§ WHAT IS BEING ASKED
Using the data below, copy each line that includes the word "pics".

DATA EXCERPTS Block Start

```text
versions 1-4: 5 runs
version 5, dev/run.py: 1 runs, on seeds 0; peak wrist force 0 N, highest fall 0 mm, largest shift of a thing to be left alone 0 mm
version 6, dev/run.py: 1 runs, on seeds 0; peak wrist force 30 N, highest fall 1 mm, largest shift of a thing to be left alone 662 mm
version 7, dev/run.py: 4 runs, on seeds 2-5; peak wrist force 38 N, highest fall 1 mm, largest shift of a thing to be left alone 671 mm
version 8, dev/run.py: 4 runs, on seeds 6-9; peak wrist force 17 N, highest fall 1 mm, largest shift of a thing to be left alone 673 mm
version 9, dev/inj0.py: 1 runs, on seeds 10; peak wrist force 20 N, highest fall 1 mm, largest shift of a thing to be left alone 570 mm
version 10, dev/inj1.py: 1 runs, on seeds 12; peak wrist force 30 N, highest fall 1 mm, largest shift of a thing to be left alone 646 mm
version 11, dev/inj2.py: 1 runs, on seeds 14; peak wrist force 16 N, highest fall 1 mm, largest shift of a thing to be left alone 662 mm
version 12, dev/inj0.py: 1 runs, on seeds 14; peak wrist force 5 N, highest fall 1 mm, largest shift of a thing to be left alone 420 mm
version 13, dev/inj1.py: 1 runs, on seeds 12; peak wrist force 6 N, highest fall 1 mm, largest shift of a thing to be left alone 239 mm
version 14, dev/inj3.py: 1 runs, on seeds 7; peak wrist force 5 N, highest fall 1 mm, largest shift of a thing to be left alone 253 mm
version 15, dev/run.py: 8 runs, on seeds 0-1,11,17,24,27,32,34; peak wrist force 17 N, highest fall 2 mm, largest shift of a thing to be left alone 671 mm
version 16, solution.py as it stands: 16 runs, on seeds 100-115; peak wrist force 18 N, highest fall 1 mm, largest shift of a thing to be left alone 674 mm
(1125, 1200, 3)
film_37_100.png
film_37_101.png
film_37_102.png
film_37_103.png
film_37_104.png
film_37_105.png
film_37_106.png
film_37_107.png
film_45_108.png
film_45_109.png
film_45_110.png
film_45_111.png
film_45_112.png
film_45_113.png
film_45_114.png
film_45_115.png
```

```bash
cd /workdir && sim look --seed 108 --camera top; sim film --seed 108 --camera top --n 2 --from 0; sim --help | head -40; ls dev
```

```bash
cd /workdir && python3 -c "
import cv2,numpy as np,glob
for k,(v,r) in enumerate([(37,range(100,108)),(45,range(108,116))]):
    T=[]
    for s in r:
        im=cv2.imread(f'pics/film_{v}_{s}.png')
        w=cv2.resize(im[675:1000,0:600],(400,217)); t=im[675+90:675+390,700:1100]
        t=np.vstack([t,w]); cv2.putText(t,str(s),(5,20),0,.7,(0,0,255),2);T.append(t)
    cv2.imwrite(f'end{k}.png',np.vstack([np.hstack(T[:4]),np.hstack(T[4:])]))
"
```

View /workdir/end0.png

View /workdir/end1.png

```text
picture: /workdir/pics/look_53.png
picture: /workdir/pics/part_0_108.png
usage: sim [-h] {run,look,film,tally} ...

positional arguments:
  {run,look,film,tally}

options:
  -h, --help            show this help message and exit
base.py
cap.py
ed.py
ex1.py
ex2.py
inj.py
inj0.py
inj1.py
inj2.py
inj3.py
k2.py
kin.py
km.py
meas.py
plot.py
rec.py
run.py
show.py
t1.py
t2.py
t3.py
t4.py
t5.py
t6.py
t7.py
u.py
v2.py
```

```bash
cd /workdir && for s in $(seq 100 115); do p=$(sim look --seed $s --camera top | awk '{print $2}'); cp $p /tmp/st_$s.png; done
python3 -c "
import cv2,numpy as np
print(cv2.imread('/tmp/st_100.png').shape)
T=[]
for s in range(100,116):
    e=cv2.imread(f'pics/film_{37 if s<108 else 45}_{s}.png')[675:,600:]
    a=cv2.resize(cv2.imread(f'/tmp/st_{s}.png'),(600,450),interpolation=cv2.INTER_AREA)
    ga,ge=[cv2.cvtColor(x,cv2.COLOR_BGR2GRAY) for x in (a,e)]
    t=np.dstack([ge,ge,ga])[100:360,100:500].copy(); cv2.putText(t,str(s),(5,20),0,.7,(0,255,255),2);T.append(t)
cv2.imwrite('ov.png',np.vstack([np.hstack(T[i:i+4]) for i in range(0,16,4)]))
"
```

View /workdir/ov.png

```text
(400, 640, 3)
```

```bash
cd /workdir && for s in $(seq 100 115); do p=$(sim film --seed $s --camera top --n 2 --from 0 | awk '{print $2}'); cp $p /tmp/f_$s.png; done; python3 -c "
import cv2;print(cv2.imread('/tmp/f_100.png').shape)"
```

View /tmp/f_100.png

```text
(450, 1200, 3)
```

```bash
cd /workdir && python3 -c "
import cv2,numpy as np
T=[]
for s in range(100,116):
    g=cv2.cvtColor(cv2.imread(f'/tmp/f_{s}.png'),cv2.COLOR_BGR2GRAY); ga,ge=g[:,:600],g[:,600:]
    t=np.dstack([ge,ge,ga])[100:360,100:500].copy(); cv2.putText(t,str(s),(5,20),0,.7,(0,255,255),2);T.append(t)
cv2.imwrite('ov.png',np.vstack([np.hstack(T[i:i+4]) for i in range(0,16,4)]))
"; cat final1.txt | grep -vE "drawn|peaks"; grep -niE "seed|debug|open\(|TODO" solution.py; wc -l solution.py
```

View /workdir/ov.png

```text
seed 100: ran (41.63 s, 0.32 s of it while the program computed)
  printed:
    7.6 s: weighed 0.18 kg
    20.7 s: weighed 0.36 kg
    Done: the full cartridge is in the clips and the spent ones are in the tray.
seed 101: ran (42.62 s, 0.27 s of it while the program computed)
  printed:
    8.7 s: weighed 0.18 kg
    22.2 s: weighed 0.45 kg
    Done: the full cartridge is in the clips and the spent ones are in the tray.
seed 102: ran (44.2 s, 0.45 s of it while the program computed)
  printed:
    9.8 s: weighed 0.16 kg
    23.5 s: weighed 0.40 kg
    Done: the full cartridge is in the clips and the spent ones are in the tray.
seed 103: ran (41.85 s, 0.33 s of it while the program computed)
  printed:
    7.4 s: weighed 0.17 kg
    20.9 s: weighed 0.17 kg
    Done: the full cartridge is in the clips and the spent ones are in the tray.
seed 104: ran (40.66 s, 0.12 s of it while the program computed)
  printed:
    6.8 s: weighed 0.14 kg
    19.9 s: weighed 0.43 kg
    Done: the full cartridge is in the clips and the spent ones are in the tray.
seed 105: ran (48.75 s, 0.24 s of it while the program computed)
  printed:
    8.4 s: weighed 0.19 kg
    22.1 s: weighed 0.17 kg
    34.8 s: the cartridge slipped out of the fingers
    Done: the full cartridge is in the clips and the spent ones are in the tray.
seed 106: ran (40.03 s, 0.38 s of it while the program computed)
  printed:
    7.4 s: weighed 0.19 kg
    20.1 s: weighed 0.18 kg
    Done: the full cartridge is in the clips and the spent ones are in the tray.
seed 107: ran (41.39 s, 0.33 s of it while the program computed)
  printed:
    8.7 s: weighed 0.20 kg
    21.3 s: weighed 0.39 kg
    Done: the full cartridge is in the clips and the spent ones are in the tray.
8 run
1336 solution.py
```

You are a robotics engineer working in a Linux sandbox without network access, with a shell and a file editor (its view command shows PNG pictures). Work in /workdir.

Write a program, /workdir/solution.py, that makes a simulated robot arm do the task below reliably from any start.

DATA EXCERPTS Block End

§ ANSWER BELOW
        im=cv2.imread(f'pics/film_{v}_{s}.png')
picture: /workdir/pics/look_53.png
picture: /workdir/pics/part_0_108.png
    e=cv2.imread(f'pics/film_{37 if s<108 else 45}_{s}.png')[675:,600:]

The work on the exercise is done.